- Interactive map of Mirpur Sakro
- Country: Pakistan
- Province: Sindh

Population (2023 Census)
- • Total: 12,454

= Mirpur Sakro =

Town in Pakistan

Mirpur Sakro (ميرپورساڪرو,) is a town located 33 km away from Thatta District, in Sindh, Pakistan. The town is 85 km away from Karachi. Mirpur Sakro is at an altitude of 35 meters. It is a small area having a population of around 12,454 in 2023 census. The native language spoken here is Sindhi. The most prominent aspects of this village is its connectivity to 88-km-long Gharo-Keti Bunder highway and the Sakro Qabrustan (graveyard) which is around 2 km wide located in the middle of the village. Mirpur Sakro is accessed by both cars and busses.

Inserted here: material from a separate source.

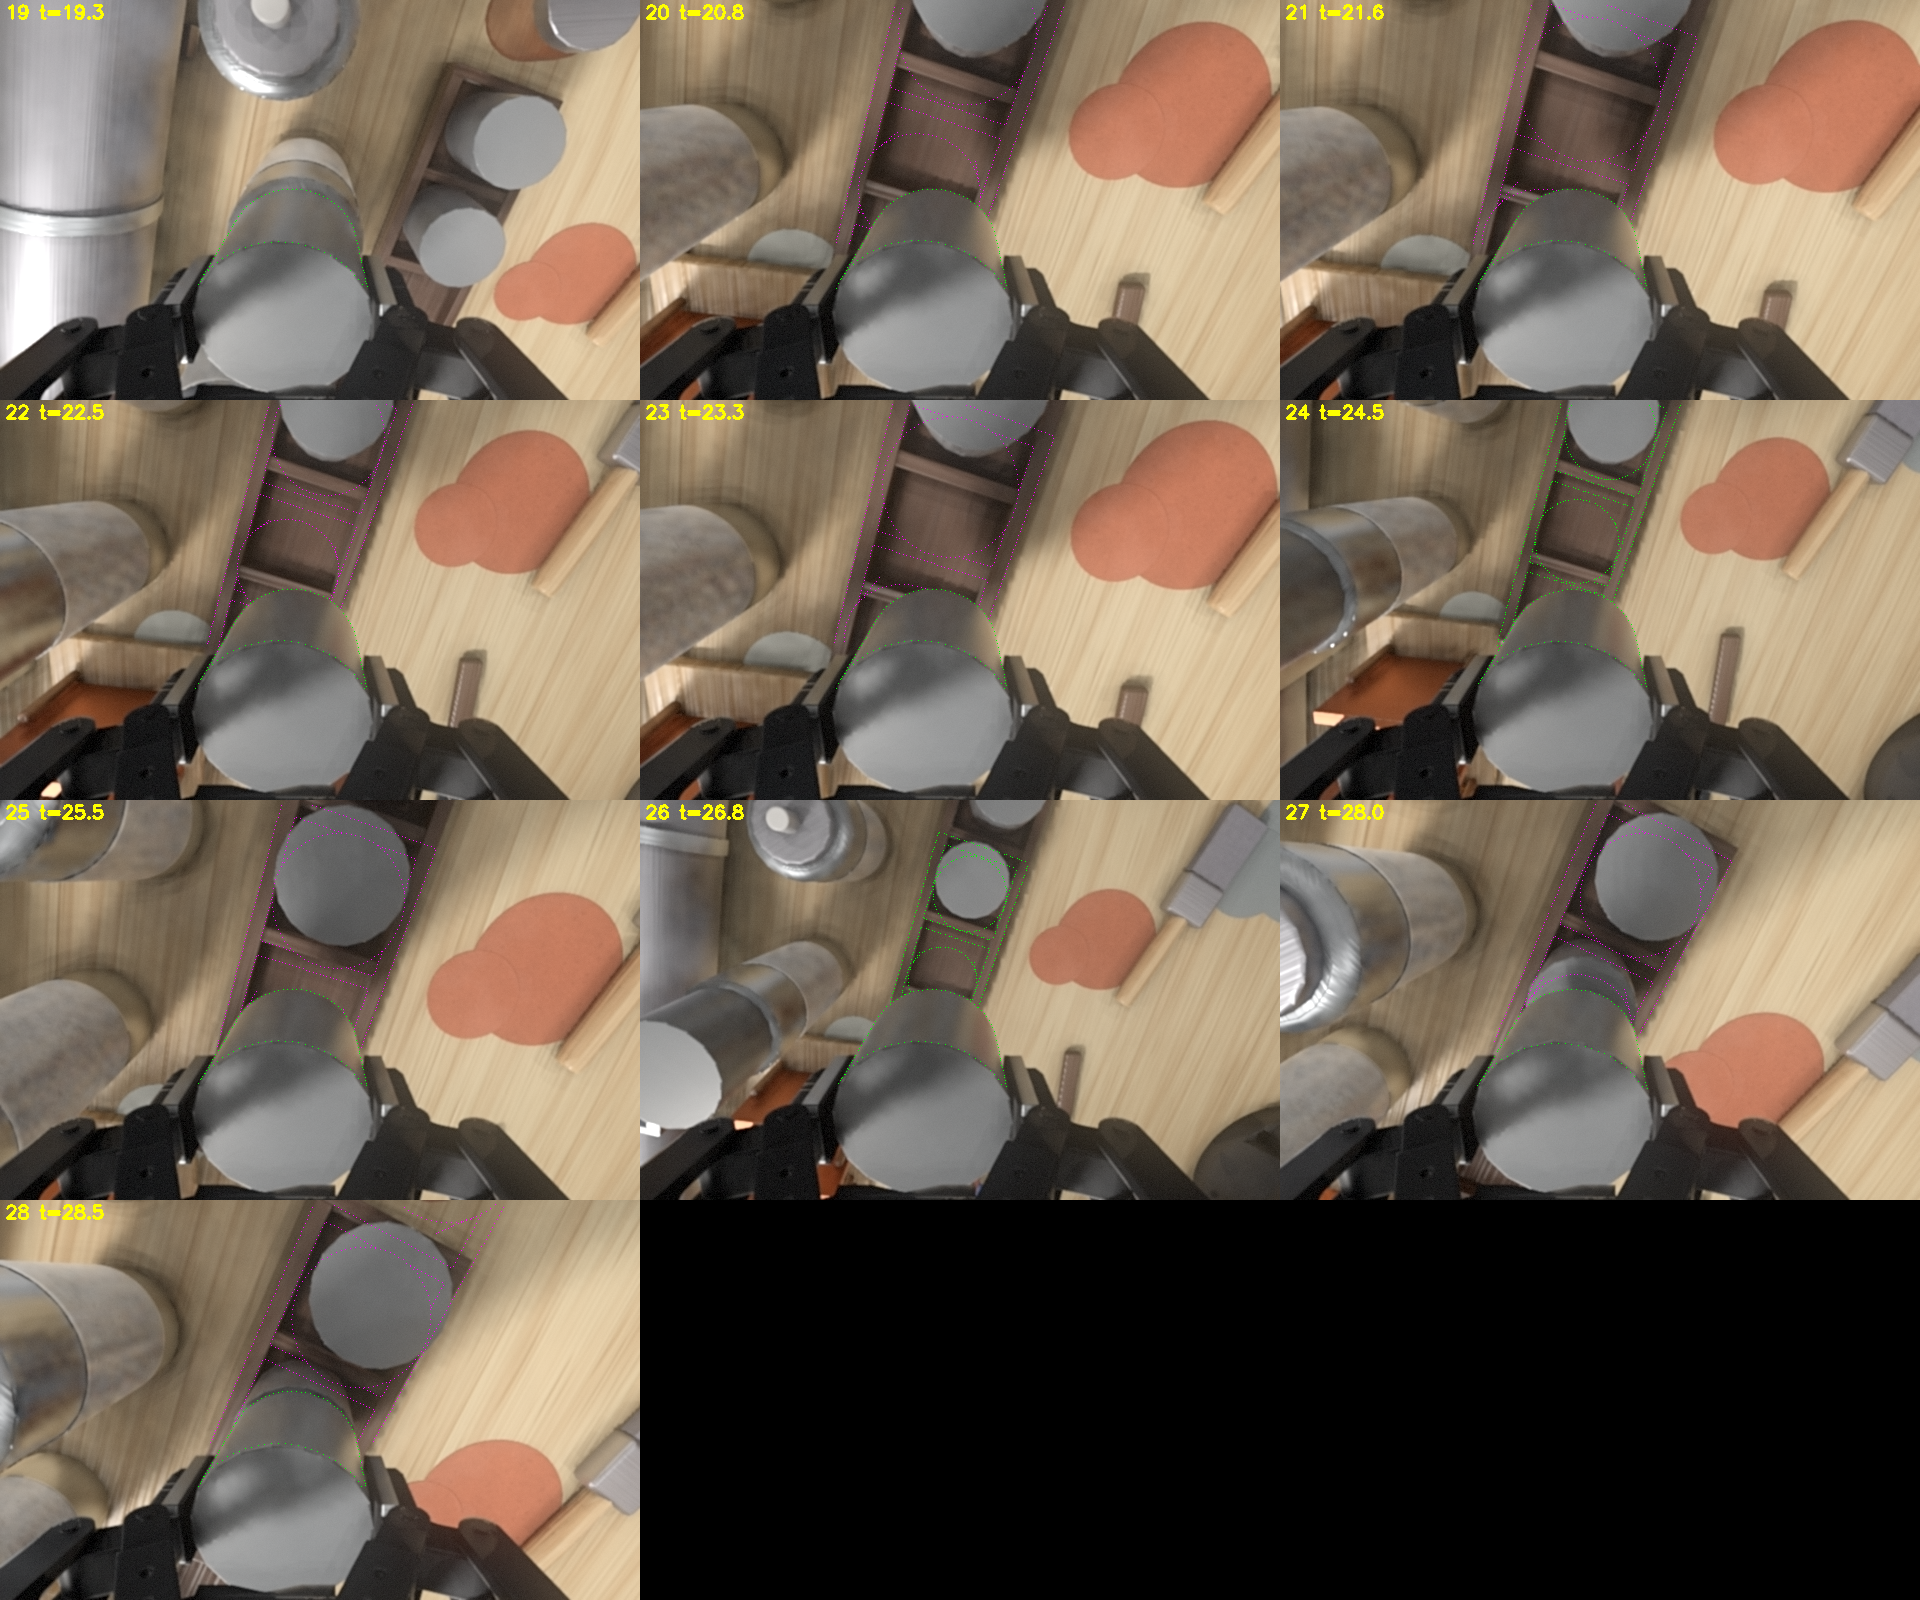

People of the Sakro area usually work in fields and are farmers by profession or they are somehow linked to agriculture to support their livelihood. Agriculture is usually carried out through irrigation which is possible in the area as Mirpur Sakro lies quite close to Sindh River. The landscape of the village comprises long cultivated fields. The infrastructure of Sakro is not very advanced as there are usually cob houses while the roads are kachi (unpaved). There are small health-care centers or personal clinics here. Mirpur Sakro has two government schools and a few private schools like Aga Khan School & The Citizens Foundation school.

In inhabitants of Mirpur Sakro the Sindhi tribes and some Baloch tribes have been settled here for three centuries.